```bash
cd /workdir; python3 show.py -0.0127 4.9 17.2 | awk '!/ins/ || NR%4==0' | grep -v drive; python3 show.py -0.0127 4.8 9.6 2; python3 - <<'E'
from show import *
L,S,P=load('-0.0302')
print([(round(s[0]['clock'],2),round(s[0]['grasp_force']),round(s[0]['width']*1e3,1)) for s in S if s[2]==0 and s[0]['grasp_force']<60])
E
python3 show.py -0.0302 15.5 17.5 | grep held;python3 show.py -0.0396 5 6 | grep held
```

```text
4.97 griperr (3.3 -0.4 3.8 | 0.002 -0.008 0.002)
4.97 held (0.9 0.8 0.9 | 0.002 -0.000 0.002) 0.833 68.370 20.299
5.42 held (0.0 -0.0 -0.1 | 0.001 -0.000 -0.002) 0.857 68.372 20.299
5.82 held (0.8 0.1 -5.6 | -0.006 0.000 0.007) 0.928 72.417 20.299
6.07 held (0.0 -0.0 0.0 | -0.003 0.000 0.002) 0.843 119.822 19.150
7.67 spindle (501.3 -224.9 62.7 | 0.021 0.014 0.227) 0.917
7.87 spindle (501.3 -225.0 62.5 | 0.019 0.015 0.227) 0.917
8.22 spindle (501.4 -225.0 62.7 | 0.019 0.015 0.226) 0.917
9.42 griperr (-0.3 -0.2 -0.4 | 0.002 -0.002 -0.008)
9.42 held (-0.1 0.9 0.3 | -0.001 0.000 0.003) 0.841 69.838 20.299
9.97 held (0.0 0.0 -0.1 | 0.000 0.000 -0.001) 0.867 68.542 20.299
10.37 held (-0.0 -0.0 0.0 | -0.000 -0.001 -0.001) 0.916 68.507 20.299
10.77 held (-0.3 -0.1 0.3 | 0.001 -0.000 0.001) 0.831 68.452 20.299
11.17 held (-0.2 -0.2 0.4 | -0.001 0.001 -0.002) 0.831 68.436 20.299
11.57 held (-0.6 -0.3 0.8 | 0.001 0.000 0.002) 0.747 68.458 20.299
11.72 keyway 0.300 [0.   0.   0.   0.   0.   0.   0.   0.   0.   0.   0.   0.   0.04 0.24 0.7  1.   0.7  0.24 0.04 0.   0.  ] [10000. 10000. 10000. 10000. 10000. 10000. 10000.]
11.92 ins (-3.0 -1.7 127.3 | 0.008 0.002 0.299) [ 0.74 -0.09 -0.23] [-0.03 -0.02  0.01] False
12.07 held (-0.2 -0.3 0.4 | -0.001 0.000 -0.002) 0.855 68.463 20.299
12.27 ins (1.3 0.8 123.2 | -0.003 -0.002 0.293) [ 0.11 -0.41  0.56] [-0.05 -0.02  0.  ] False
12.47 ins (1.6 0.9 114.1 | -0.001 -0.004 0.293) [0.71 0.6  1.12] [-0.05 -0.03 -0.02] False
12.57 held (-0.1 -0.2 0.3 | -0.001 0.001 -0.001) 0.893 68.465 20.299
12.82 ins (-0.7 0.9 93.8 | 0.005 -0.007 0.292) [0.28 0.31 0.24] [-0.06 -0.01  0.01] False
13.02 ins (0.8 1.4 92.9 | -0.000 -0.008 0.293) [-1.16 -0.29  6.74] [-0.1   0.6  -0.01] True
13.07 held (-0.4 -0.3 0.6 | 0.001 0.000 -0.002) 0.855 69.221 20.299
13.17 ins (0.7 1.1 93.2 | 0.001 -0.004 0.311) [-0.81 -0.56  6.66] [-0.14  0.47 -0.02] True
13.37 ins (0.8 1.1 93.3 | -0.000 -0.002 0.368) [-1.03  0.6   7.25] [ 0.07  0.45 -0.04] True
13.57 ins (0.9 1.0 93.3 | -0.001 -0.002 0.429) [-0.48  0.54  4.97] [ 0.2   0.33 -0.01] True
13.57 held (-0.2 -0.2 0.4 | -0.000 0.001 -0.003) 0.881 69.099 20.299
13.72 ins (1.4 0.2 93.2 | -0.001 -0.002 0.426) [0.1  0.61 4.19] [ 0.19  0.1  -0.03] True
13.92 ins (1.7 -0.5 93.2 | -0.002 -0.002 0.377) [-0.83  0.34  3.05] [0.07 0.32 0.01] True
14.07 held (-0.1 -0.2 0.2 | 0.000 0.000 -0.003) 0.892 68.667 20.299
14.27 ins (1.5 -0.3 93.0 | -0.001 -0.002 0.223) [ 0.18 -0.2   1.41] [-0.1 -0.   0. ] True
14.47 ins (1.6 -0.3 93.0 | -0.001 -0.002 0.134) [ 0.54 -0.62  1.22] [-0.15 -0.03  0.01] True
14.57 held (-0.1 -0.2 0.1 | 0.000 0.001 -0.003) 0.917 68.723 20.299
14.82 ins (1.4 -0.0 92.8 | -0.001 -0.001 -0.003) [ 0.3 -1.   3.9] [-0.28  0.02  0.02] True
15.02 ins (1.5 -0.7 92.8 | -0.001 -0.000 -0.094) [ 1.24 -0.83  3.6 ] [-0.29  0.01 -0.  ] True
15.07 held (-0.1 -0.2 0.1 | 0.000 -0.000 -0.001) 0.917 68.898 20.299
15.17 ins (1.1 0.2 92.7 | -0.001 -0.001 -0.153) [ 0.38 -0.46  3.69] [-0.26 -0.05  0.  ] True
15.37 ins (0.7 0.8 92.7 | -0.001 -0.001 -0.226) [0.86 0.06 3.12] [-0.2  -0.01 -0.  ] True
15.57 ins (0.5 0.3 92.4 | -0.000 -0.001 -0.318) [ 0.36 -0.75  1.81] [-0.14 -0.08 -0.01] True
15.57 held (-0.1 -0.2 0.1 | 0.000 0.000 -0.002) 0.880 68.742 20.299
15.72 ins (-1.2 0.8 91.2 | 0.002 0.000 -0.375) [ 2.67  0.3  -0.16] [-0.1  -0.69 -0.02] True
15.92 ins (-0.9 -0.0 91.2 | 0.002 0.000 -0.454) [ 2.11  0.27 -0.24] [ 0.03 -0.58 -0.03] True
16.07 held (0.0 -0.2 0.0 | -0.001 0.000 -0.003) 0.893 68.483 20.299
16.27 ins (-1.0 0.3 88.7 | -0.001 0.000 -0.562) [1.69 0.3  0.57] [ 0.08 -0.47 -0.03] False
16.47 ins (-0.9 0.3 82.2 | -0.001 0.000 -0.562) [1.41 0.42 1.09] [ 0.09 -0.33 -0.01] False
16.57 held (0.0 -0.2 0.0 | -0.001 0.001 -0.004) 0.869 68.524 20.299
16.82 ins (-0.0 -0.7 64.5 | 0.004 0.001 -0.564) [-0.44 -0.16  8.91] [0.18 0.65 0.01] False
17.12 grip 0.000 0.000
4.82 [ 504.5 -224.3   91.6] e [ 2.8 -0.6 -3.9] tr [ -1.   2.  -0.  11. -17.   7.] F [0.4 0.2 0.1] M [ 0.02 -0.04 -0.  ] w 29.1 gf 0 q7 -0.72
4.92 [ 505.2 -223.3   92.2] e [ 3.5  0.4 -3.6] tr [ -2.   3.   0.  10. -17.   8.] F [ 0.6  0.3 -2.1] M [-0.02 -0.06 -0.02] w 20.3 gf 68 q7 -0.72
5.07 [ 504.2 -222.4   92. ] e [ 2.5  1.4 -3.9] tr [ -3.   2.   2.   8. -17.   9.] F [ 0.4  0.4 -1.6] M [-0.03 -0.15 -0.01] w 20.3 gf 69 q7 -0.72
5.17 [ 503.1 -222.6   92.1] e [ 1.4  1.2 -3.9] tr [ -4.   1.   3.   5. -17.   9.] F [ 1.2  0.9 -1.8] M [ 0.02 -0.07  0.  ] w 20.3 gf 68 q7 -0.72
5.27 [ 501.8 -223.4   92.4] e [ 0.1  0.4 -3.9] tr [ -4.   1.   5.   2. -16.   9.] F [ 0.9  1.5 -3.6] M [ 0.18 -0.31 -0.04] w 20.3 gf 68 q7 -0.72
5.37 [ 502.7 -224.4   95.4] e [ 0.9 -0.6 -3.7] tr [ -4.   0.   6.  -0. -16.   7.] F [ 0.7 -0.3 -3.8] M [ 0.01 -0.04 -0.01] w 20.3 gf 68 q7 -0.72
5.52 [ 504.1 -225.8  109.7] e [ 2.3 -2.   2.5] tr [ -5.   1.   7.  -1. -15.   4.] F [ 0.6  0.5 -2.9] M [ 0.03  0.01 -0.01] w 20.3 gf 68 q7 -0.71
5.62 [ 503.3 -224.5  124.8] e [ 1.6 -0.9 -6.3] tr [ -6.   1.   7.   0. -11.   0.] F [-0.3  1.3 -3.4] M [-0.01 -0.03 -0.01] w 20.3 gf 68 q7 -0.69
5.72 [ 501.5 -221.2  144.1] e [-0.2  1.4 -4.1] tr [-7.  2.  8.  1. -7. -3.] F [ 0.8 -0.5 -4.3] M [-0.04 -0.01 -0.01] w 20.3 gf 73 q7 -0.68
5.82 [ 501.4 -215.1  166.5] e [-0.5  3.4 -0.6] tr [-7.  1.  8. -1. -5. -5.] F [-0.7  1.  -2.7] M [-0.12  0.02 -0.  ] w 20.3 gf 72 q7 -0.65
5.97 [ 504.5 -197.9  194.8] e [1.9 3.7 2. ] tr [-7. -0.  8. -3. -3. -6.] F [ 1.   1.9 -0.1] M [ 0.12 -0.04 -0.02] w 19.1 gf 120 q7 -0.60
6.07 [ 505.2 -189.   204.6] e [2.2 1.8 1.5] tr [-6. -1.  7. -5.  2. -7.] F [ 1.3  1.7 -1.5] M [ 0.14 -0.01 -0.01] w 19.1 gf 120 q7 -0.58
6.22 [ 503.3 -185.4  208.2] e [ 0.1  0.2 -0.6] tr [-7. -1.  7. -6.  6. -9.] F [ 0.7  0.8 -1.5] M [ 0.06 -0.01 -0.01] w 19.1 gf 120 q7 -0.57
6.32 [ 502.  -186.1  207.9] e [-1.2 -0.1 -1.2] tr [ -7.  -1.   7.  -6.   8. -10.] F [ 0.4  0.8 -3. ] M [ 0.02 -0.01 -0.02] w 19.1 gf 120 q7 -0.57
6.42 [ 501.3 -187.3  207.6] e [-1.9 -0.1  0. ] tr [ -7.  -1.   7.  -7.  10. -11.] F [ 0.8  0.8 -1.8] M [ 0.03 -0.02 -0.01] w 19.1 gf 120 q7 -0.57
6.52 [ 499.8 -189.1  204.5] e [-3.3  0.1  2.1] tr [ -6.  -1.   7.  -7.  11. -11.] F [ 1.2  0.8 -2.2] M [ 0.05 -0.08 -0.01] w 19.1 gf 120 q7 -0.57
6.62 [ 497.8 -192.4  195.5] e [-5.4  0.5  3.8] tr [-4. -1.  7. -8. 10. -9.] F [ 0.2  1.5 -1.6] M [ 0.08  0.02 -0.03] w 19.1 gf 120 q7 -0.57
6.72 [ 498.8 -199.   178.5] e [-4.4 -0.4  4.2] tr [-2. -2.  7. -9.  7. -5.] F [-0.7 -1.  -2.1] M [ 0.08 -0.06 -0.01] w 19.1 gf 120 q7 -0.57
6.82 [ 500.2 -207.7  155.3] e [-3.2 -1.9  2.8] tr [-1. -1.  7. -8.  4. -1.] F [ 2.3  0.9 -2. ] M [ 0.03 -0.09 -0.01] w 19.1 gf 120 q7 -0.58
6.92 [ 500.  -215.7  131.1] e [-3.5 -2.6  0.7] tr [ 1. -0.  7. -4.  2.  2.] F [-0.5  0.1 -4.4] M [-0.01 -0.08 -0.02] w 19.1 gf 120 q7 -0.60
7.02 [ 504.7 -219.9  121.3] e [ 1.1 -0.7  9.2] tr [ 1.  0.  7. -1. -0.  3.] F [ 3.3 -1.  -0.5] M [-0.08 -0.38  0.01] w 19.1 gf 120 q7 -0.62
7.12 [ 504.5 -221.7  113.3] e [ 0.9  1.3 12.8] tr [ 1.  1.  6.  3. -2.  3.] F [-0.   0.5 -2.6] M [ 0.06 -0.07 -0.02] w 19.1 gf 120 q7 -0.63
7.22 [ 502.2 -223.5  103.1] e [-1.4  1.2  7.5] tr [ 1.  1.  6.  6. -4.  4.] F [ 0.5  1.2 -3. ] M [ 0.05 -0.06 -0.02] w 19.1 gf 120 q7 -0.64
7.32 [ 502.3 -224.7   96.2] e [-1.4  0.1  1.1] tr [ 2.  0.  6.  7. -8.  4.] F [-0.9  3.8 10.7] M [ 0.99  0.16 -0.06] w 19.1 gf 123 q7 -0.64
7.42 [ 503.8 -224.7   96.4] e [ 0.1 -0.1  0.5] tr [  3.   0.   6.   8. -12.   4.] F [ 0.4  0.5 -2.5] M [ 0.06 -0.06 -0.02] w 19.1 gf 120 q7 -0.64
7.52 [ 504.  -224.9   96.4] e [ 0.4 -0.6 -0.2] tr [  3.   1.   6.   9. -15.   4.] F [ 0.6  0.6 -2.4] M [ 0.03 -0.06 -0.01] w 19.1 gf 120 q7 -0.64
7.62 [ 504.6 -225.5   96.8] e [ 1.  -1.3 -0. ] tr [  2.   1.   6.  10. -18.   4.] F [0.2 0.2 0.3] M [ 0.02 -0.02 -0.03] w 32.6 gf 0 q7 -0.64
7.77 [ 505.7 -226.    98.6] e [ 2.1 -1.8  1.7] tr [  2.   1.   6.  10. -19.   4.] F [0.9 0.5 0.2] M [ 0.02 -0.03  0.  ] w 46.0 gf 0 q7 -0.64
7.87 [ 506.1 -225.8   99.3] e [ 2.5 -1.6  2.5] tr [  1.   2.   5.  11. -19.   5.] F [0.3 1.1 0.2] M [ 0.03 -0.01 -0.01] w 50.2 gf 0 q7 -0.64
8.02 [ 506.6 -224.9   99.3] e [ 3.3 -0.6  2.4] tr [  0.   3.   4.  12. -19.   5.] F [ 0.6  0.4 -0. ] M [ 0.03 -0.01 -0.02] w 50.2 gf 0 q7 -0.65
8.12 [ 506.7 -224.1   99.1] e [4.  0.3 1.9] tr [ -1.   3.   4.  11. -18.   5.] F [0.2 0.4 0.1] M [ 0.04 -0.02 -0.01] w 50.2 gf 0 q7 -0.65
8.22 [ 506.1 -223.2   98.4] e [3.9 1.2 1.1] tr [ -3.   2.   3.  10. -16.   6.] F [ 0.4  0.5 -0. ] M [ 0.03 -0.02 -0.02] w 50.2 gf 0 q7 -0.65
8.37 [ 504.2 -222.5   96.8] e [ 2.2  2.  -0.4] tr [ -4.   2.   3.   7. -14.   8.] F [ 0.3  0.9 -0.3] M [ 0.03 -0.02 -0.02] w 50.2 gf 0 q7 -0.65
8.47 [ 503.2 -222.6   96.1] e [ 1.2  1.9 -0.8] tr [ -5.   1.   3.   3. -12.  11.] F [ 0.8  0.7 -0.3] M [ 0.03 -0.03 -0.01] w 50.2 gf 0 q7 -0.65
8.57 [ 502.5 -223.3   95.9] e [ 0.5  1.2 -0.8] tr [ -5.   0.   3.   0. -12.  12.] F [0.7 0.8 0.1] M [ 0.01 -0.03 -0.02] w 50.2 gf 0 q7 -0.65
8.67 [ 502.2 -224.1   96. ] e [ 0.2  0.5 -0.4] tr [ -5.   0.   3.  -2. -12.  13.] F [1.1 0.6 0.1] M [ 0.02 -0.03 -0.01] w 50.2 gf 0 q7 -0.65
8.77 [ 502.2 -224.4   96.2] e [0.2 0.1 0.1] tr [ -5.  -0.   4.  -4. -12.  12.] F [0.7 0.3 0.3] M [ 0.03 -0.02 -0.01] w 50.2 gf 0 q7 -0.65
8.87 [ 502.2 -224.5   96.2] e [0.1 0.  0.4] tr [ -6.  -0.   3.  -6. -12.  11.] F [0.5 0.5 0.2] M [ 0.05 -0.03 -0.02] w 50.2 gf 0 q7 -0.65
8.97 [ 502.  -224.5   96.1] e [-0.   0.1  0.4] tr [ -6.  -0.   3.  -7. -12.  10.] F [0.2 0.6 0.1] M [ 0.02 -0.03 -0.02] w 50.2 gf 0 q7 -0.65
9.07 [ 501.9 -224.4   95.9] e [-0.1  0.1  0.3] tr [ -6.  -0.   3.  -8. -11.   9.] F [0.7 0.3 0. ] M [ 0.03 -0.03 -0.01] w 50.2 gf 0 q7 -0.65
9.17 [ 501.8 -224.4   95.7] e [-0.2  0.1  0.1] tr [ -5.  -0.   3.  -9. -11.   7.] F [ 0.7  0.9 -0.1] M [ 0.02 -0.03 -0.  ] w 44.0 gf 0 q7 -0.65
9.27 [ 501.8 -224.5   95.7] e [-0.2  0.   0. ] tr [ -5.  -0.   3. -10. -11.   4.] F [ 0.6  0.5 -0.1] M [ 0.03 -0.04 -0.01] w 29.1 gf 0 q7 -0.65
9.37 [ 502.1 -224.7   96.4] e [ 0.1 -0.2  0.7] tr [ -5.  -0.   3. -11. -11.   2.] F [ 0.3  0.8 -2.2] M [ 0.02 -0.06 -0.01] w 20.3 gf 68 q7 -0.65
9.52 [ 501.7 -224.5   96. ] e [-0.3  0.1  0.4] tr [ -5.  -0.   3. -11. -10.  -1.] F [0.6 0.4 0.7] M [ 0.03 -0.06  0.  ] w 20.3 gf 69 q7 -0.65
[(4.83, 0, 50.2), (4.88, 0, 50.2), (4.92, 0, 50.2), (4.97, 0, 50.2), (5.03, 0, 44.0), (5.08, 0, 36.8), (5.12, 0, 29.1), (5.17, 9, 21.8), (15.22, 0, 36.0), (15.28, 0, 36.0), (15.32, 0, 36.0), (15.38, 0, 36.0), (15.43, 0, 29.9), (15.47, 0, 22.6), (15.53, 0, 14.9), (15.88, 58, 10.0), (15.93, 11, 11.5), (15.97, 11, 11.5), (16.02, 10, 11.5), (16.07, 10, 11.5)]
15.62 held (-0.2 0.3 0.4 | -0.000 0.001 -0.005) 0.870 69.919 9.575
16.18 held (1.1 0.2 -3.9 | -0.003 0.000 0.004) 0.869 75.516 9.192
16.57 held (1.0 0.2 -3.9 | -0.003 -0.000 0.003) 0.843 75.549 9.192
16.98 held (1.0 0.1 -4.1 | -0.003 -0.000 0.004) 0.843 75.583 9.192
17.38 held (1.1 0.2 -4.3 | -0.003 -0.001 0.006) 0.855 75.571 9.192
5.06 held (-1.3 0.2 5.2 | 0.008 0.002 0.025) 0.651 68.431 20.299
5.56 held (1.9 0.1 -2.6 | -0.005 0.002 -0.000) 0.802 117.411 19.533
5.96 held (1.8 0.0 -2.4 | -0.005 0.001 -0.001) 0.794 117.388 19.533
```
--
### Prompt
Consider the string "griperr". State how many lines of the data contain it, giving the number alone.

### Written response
2